The entire surface of the base material 25 is coated with a conductive layer. A two-step process is preferred in which a first layer 28 is produced by a chemical deposition of silver using known processes. This process is similar to that used to manufacture mirrors. This is followed by a second layer 29 of silver which is produced by electrochemical deposition. This two-step process has been found to improve the quality factor, Q, of the resulting resonator.

The conductive layer 26 is thick enough to conduct the currents induced by the microwaves. A thickness of approximately ten microwave skin depths accomplishes this purpose and shields the base material 25 from the microwaves. On the other hand, magnetic field modulation commonly used in EPR spectroscopy easily penetrates the conductive layer 26, but the underlying insulating base material 25 will not conduct the eddy currents which might otherwise be induced. Thus the conductive layer 26 is not thick enough to support the conduction of lower frequency eddy currents produced by magnetic field modulation.

Although conductive materials other than silver may be employed to form the layer 26, any metal chosen for this purpose must be free of ferromagnetic and paramagnetic contaminants if the resonator is to be used for magnetic resonance spectroscopy. In addition to silver, aluminum or oxygen free copper may be employed. When copper is employed it should be further plated with a very thin protective coating of a non-corrosive material. Gold or rhodium will serve this purpose and will prevent the formation of paramagnetic copper salts.

Although it is preferable to coat all surfaces of the resonator base sdtructure with a layer of conductive material, it is not essential. Referring particularly to FIG. 5 for example, it is possible to form the resonator base 25 as an integral part of a supporting structure 30. The conductive layer 26 covers only a portion of the exposed surfaces since one end of the cylindrical base 25 is connected to the support 30 and cannot be coated. In such case the base material is selected to have a low dielectric loss and to have minimal paramagnetic contaminants. The supporting structure 30 may be shaped to retain the resonator base 25 in a position along the central axis 2, and reference is made to our co-pending U.S. patent application Ser. No. 361,594 filed on Mar. 25, 1982 and entitled "Modular Lumped circuit Resonator" for a more complete description of such a structure.

Although it is possible to select base materials with very low thermal coefficients of expansion, it has been discovered that stresses generated during the machining of some materials can exaggerate the mechanical effects of temperature changes in the loop-gap resonator. Since the frequency of the loop-gap resonator is directly affected by mechanical changes in the spacing (t) of the longitudinal gap 27, measures must be taken to minimize this problem.
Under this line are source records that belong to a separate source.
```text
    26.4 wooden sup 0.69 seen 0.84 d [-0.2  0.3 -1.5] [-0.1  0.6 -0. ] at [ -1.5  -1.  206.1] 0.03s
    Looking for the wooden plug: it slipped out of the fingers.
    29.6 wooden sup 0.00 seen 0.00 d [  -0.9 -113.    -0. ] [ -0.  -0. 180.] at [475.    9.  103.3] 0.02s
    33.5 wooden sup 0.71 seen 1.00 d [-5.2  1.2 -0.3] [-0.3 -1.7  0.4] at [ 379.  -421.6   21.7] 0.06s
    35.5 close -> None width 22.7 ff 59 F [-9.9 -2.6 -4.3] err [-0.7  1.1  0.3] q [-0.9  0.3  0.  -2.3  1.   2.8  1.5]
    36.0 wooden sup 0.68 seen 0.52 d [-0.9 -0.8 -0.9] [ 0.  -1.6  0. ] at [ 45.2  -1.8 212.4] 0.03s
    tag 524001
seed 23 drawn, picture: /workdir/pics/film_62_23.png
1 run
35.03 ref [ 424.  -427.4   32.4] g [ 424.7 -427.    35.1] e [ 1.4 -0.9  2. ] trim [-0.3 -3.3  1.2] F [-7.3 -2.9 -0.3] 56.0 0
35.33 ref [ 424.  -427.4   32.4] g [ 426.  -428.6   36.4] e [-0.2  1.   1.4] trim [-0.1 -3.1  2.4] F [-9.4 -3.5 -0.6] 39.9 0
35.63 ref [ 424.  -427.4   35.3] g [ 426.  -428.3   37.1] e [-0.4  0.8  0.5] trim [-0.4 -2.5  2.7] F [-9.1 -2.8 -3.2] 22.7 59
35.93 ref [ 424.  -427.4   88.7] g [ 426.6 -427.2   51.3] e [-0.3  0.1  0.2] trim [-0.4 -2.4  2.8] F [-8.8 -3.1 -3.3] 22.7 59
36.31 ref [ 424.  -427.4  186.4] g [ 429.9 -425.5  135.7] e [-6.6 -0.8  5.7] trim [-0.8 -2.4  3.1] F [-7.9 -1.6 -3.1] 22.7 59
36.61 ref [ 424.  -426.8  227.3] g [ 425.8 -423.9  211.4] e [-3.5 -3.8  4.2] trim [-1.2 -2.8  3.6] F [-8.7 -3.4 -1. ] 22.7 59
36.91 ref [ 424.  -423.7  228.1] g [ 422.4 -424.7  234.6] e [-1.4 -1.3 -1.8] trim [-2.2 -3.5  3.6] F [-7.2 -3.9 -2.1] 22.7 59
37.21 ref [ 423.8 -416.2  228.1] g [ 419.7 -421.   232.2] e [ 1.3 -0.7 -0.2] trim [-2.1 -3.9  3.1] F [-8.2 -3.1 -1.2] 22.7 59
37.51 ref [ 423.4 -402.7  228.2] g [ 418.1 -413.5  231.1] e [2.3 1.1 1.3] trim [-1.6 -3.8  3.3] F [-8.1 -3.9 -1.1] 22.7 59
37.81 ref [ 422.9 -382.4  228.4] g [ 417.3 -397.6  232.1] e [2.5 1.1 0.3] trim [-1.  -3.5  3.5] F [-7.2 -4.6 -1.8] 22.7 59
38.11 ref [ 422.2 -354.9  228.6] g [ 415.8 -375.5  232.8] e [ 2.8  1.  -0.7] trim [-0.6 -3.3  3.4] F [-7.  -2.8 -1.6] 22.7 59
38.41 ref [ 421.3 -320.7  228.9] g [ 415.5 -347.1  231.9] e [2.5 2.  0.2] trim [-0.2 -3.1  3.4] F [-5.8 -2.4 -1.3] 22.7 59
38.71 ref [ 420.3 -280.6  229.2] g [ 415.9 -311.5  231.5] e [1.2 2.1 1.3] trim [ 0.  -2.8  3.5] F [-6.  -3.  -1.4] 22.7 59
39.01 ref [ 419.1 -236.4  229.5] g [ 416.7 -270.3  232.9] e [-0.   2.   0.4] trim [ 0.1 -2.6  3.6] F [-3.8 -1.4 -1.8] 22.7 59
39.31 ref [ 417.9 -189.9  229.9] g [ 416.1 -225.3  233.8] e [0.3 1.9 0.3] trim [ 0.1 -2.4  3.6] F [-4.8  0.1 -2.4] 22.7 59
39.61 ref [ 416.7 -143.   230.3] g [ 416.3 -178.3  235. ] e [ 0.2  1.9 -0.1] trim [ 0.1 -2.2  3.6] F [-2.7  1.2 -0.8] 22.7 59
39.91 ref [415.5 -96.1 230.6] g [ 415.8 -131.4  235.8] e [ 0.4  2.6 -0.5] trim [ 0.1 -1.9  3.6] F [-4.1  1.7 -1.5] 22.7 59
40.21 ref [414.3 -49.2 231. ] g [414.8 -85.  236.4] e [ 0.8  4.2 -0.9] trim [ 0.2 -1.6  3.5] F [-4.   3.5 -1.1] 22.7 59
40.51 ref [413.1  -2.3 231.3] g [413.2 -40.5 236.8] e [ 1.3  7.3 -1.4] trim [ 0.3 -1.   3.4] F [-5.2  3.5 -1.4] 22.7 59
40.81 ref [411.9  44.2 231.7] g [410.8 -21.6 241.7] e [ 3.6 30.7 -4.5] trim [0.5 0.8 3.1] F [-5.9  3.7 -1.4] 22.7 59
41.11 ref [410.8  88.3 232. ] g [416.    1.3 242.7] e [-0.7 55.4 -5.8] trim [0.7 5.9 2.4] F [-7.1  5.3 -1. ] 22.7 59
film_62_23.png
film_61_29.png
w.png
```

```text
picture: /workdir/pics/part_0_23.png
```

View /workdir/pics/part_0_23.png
One solution is shown in FIG. 7. Before coating the base material 25, a hole is drilled along the length of the longitudinal gap 27. The base 25 is then coated with a conductive layer 26 as described above, and then a quartz rod 31 is inserted into the hole in the gap 27. The diameter of the rod 31 is selected to open the gap 27 slightly, and to thereby stress the base mateial 25. The quartz rod 31 has a very low thermal coefficient of expansion and it maintains a relatively fixed gap dimension despite variations in the remainder of the structure. It should be apparent that the same result can be achieved without extending the rod 31 along the full length of the gap 27. For example, short pieces of rod 31 may be inserted at each end of the resonator gap 27 to maintain temperature stability.

A number of resonator structures have been disclosed which are particularly suited for gyromagnetic resonance spectrometers. However, it should be apparent to those skilled in the art that the resonator of the present invention also has application to other arts which employ high frequency resonators. In addition, the resonators disclosed herein are circular cylindrical in shape, but other shapes are also possible. Accordingly, the term "loop" as used in the following claims includes all shapes which enclose the central longitudinal axis and which define an opening extending completely through the loop along that axis.